As College Affirmative Action Programs End, Attention Turns to Legacy Admissions

This summer, the task of the U.S.’s most selective colleges - choosing their new freshman classes from tens of thousands of eligible applicants - got harder. In June, in a highly expected ruling, the U.S. Supreme Court declared that it was unconstitutional to choose students based on their race or ethnic group identity, as had been done for over four decades. The focus of admissions justice activists turned almost immediately to challenging highly selective colleges’ practice of giving the children of their school’s alumni and/or large donors expedited admission. According to the Century Foundation, “legacy admissions can take up between 10 and 25 percent of available slots at over 100 top universities. Some estimates indicate that applying as a legacy student can double to quadruple one’s chances of getting into a highly selective university”. Education reform activists across the spectrum are demanding that if affirmative action preferences for ethnic minorities have to go, so should preferential admission for legacy applicants.

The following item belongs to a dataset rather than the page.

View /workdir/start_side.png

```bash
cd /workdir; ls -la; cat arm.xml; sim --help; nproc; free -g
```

“We are challenging state and college leaders to eliminate structurally racist and systemically inequitable admission policies, such as legacy preference and binding early decision, which make college admissions less fair and erode public trust in higher education,” Jessica Giles, Executive Director of Democrats for Educational Reform in DC, told Hispanic Outlook in a long interview on August 19. While her national organization adamantly opposes the ending of affirmative action, they are among a number of groups across the political spectrum that support the ending of legacy admissions. Early in 2023, the DFER lobbied members of Congress to re-introduce the “Fair College Admissions for Students Act” (S3559). It was introduced in the Senate by Jeff Merkley (D-OR). An identical bill (HR6559) was introduced in the House by Jamaal Bowman (D-NY). The Act would “prohibit an institution of higher education that participates in federal student-aid programs from giving preferential treatment in the admissions process to applicants based on their relationships to donors or alumni of the IHE.” The bills are expected to be reviewed this fall by the Senate HELP Committee and the House Education and Labor Committee with strong endorsements from many educational activist organizations including Education Reform Now, the Education Trust, the National Education Association (NEA), the National College Attainment Network (NCAN), the Association of Latino Administrators and Superintendents (ALAS), The Institute for Higher Education Policy (IHEP) and the Hispanic Association of Colleges and Universities (HACU).

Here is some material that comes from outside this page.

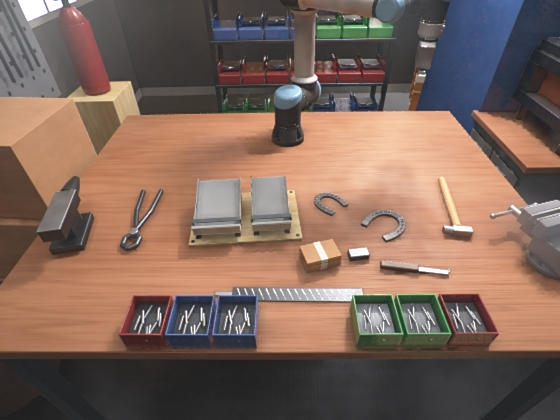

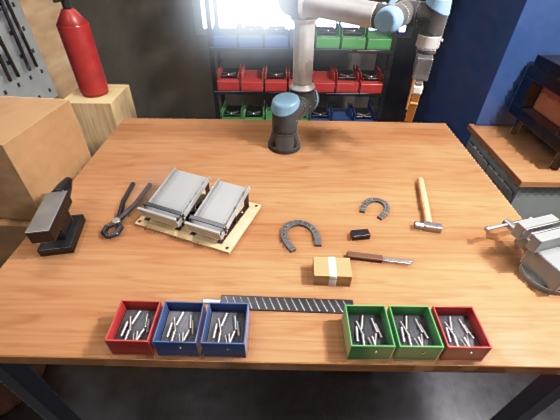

“A better way to ensure that under-represented students are considered for admission in elite schools equally with all others is to ensure that secondary education funding, curriculum and programs provide equity for all students,” Giles said. Among the projects DFER is involved in is advocating for new brain science discoveries to aid literacy and math proficiencies in secondary schools. DFER also supports national and local partnership projects to expand the number of college admissions overall through dual secondary school/college degree programs.   

Harvard and Georgetown University Stakeholders Demand End to Legacy Admissions

Ending legacy admissions is one issue on which both democrats and republicans can agree. Polls have found a good majority of Americans believe the practice is unfair, especially when not only alumni’s kids are given privileged access to admissions, but also children of faculty, donors, and apparently, some athletes as well. Harvard University – the focus of racist affirmative action practices when it was found that American Asian applicants were assigned negative points for certain personality traits - was also the focus of unfair legacy processes. In this case, investigators found that “at Harvard, between 2014-19, some 43 percent of white students fell into one or more of four legacy categories. Nearly three quarters of them would have been rejected for admission if subjected to the same standards as other white applicants,” wrote Wall Street Journal columnist Bill Galson recently. Over 500 students and faculty at Georgetown University in Washington DC submitted a petition to the university administration in August to “demand the abolition of legacy admissions at Georgetown.